Editing an exercise or split on iPhone now steps the Apple Watch out of that workout, showing it as "Editing on iPhone" until you're done — so the watch never keeps running an exercise whose plan you're changing.
The app now wears its signature purple: it's the accent color throughout, and a completed exercise is marked with a purple check. In-progress exercises now read as a neutral gray.
Tapping an exercise on iPhone now opens a paged workout run — the same Ready → work/rest → Finish flow as the Apple Watch, with rep sets counting up, timed sets and rests counting down and auto-advancing, plus haptics.
The exercise detail and edit screen moved behind an Edit swipe on the trailing edge; the leading swipe still completes a set.
The iPhone screen now stays awake the whole time the app is open, so a propped-up phone never sleeps during a workout.
The Apple Watch is now a focused workout runner: it opens on the active workout's exercises (or prompts you to start one on iPhone) and lists every in-progress workout at the root.
Each watch exercise runs as a paged Ready → work/rest → Finish flow — count-up work, count-down rests with haptics and auto-advance, One More, and a Done that fires automatically after a countdown.
Added configurable rest-between-sets and Auto-Finish countdown durations in iPhone Settings, synced to the watch.
Starting a workout on iPhone now launches the Apple Watch straight into the session.
Apple Watch set progress is now reliable — a finished set is never un-counted — and reopening an exercise resumes at the first unfinished set instead of restarting at set 1.
Fixed Apple Watch work/rest timers freezing when you lowered your wrist.
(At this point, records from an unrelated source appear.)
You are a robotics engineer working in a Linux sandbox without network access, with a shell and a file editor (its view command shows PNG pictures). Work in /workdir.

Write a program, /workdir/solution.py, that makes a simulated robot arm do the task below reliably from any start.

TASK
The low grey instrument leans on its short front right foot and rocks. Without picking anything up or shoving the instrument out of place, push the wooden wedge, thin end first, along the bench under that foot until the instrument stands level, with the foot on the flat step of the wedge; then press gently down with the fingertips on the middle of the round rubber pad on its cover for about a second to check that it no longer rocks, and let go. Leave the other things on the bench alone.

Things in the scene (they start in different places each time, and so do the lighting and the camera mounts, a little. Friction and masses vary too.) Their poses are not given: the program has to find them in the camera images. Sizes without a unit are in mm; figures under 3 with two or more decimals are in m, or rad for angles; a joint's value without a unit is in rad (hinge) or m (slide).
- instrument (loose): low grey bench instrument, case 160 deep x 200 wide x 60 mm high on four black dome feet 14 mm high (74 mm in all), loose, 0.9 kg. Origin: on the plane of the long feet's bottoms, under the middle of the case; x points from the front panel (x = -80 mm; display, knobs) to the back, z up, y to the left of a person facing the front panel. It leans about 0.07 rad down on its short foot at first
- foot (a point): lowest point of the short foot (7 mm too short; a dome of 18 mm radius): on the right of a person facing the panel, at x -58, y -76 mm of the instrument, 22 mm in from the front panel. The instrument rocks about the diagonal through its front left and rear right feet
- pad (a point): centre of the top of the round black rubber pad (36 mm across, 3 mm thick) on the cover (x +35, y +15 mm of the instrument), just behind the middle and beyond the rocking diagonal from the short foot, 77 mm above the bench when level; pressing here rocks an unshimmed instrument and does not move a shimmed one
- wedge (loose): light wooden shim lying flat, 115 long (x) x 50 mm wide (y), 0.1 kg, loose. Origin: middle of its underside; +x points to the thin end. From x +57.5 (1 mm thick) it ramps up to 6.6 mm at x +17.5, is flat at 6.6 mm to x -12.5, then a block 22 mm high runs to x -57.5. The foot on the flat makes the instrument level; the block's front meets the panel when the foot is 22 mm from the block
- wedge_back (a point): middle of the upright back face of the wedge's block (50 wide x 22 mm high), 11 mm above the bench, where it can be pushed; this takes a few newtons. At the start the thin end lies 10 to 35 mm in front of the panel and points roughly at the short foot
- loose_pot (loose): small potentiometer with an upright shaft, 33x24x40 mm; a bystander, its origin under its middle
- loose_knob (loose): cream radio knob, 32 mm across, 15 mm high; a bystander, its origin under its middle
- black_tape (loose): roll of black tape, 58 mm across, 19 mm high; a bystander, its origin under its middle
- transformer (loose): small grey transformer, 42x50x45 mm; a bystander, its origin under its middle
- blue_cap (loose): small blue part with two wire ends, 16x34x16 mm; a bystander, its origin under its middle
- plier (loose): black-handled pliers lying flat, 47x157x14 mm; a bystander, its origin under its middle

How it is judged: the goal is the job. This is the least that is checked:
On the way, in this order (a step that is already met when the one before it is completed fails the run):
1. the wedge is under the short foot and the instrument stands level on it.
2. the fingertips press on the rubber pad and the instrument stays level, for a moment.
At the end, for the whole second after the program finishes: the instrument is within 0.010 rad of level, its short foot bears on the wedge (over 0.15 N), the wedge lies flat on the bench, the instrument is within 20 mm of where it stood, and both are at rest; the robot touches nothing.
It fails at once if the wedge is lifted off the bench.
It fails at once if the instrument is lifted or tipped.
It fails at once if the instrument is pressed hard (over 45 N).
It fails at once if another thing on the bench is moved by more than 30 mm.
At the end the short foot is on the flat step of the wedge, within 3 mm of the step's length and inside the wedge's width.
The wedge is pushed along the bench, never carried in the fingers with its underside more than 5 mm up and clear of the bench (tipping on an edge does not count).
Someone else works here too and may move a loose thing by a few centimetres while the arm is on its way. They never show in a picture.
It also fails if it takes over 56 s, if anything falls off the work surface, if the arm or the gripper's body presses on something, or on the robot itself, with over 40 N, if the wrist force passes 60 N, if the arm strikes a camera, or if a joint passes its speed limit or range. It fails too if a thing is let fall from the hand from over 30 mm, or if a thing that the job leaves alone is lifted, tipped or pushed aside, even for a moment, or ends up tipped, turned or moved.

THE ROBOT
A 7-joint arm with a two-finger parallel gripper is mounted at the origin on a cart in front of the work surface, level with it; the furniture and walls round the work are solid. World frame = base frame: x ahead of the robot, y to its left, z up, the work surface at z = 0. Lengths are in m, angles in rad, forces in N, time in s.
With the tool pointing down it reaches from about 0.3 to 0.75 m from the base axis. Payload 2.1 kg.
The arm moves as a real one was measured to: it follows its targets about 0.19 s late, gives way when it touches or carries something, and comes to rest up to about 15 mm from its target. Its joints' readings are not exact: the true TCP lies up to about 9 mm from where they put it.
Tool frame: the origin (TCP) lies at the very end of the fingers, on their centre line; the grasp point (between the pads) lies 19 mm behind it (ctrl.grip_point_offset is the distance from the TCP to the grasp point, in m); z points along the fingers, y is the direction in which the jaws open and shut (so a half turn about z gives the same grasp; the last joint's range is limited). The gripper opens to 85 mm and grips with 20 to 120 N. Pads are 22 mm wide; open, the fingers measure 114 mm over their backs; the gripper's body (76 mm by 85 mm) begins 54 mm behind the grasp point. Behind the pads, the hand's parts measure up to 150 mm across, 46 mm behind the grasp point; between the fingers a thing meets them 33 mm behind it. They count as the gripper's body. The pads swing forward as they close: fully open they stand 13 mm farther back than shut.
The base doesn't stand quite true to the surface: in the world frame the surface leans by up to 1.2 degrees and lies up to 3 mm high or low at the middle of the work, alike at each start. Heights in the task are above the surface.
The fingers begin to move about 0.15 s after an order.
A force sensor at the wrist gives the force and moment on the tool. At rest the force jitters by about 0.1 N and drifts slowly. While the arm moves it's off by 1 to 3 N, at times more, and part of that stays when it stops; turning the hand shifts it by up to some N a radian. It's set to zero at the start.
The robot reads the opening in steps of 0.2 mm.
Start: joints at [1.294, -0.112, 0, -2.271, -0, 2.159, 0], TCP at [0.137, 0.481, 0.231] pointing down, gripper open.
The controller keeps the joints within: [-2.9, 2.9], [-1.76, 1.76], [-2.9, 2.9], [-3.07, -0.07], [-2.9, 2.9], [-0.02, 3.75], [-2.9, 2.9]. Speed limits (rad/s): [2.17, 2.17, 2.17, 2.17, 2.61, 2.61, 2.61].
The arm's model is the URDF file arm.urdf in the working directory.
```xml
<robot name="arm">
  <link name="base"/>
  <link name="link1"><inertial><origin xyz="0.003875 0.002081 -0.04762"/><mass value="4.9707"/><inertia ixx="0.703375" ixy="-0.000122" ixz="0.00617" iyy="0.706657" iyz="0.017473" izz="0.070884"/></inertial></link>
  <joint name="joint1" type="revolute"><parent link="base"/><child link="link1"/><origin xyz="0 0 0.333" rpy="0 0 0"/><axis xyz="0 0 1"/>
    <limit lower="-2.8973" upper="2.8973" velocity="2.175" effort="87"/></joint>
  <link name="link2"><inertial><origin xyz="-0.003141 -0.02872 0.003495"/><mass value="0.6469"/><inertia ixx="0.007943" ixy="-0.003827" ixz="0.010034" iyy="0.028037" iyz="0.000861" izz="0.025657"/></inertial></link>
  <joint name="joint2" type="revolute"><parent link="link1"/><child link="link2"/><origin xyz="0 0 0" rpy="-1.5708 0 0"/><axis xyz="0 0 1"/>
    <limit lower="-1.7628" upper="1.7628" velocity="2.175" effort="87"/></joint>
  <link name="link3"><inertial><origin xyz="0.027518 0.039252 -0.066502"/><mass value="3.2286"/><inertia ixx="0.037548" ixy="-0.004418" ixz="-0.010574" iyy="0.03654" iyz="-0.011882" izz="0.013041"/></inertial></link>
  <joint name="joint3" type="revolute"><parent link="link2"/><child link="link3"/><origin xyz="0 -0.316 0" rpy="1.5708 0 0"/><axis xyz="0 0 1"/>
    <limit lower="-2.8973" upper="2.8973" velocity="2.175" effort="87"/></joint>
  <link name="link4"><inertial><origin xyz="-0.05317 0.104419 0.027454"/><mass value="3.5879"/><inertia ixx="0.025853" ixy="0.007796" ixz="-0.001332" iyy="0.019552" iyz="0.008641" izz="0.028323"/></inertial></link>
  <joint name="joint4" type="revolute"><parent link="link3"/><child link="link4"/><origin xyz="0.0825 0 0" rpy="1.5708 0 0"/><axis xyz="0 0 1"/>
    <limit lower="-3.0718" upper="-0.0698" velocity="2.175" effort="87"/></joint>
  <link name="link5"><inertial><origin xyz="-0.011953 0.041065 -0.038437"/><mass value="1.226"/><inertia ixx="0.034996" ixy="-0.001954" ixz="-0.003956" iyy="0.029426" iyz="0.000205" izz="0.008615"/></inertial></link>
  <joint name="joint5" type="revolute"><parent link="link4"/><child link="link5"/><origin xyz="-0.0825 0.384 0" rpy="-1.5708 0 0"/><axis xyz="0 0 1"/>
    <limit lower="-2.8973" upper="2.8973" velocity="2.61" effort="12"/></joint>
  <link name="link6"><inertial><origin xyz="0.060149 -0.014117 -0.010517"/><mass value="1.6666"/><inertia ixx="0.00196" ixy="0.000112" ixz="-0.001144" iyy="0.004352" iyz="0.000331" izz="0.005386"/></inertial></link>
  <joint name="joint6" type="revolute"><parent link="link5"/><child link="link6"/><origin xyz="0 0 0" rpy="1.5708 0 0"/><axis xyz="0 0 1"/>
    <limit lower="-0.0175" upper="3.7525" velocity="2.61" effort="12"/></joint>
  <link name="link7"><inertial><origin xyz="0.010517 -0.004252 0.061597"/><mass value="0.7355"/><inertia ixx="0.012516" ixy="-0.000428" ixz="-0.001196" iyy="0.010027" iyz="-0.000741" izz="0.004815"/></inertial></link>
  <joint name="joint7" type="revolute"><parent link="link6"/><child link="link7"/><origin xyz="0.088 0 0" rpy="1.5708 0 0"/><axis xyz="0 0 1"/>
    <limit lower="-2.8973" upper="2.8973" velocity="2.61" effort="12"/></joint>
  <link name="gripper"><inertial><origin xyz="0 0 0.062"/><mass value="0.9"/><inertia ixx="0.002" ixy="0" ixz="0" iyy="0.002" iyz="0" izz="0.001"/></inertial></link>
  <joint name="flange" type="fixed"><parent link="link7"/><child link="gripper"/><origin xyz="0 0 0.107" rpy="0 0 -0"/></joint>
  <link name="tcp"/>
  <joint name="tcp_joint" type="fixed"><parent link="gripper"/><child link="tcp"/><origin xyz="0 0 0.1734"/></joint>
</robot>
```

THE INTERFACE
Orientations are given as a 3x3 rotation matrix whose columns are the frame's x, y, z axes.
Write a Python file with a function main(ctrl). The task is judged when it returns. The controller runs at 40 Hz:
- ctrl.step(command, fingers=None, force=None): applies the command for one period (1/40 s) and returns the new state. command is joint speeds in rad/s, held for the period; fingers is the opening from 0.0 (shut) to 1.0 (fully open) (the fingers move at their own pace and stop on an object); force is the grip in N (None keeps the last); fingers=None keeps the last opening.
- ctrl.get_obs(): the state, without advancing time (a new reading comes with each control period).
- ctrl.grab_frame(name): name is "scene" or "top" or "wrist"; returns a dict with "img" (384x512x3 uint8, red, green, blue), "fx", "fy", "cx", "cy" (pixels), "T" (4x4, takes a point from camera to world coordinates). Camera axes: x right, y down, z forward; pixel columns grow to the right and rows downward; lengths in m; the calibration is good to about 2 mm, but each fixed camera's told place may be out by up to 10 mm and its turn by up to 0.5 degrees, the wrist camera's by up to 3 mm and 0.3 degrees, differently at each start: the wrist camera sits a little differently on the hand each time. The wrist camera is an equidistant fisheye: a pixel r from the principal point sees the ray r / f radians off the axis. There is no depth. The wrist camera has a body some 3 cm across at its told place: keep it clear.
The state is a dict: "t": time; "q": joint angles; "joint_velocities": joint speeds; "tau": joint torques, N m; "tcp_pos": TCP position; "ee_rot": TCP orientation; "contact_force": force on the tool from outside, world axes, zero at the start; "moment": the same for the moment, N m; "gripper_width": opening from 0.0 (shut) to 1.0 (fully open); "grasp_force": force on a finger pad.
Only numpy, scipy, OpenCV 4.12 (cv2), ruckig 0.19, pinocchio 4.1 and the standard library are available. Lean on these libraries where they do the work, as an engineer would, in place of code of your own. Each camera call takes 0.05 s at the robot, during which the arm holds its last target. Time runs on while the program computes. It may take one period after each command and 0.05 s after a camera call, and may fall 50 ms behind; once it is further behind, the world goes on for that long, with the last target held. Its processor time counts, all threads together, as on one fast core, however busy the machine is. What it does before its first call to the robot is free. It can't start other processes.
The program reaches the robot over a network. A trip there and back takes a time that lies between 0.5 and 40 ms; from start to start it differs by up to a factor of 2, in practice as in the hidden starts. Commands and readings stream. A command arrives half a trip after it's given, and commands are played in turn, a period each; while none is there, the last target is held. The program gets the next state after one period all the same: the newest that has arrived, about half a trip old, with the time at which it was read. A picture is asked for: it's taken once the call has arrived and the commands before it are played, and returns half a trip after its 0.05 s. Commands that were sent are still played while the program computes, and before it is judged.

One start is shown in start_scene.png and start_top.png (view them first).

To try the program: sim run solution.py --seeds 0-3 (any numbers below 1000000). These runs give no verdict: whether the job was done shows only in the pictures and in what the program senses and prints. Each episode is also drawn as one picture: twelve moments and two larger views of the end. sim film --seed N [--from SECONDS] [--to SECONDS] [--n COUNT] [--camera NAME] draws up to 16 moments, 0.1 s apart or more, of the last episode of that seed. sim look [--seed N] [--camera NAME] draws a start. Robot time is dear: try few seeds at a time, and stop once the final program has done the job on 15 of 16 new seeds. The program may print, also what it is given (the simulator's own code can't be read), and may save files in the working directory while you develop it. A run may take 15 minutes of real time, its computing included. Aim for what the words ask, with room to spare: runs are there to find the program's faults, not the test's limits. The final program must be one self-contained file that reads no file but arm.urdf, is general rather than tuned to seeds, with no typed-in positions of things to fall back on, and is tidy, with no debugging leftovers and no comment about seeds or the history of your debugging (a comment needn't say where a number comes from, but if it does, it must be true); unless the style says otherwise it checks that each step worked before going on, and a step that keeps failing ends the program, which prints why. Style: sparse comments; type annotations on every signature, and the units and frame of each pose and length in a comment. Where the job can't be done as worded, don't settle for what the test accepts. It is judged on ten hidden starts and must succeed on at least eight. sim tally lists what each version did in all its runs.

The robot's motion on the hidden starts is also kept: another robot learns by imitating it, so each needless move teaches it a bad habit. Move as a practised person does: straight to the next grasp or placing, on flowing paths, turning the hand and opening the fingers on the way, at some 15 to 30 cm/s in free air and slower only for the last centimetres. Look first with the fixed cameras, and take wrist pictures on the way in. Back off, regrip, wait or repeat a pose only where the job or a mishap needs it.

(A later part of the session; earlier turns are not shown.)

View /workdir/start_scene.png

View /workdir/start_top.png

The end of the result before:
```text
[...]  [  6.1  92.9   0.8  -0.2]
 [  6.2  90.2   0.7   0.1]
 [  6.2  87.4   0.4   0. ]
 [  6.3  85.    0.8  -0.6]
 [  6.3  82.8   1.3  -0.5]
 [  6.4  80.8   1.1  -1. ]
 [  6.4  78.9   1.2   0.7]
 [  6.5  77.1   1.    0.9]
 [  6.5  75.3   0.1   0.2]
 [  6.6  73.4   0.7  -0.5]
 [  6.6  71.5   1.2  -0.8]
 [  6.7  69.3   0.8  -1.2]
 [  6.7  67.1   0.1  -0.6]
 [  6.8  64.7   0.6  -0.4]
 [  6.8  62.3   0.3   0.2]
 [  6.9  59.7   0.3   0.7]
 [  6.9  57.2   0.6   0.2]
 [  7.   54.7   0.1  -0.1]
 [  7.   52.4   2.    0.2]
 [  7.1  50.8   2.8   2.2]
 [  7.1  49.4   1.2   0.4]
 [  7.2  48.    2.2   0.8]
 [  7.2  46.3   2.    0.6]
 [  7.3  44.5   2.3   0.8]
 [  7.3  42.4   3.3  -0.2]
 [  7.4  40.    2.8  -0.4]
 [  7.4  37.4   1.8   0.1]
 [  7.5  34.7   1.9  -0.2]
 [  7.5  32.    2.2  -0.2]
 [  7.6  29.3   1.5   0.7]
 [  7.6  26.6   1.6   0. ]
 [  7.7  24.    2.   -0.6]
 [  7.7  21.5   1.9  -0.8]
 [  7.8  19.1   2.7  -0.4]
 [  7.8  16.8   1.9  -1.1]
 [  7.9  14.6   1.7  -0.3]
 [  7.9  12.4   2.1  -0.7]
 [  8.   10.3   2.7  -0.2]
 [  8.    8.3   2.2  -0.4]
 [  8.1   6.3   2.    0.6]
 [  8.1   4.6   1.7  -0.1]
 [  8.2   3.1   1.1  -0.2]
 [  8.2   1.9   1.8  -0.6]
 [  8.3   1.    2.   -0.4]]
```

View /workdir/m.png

Progress made on the Apple Watch now appears on open iPhone screens in real time.
The iPhone app is now iPhone-only; it was inadvertently available on iPad.
New app icon: a tilted dumbbell on a purple gradient, replacing the teal circular mark.
Starter splits are now a curated machine-based routine (Upper Body, Core, Lower Body) at 4×10 with sensible starting weights.
Fixed the exercise set-progress grid not appearing on the first frame.
Fixed tapping an exercise in a workout log opening the wrong screen.
2.0 — Re-platformed sync onto iCloud Drive: your workouts now live as files in iCloud Drive, replacing CloudKit.
Fixed new workouts being marked complete the moment they were created.
Fixed an undismissable delete confirmation dialog.
Fixed toolbar buttons being hidden behind nested navigation.
Removed a placeholder "Settings coming soon" row.
January 2026
Added real-time sync between iPhone and Apple Watch over WatchConnectivity (workouts, splits, exercises, and logs), with workout-log and exercise-progress views on the watch.
Moved Splits into Settings, accessed via a gear button; the main screen became a single Workout Logs view.
Added an exercise screen with set-by-set progress tracking, a weight-progression chart, read-only Plan and Notes tiles with dedicated Edit screens, and auto-dismiss when you finish the last set.
Updated the app icons.
Initial workout tracker for iPhone and Apple Watch: create splits, pick exercises filtered by the current split, and log sets, reps, and weight — with iCloud (CloudKit) sync, a tab-based interface, an SF Symbols icon picker for splits, bundled starter exercise libraries (bodyweight and Planet Fitness), and an About section.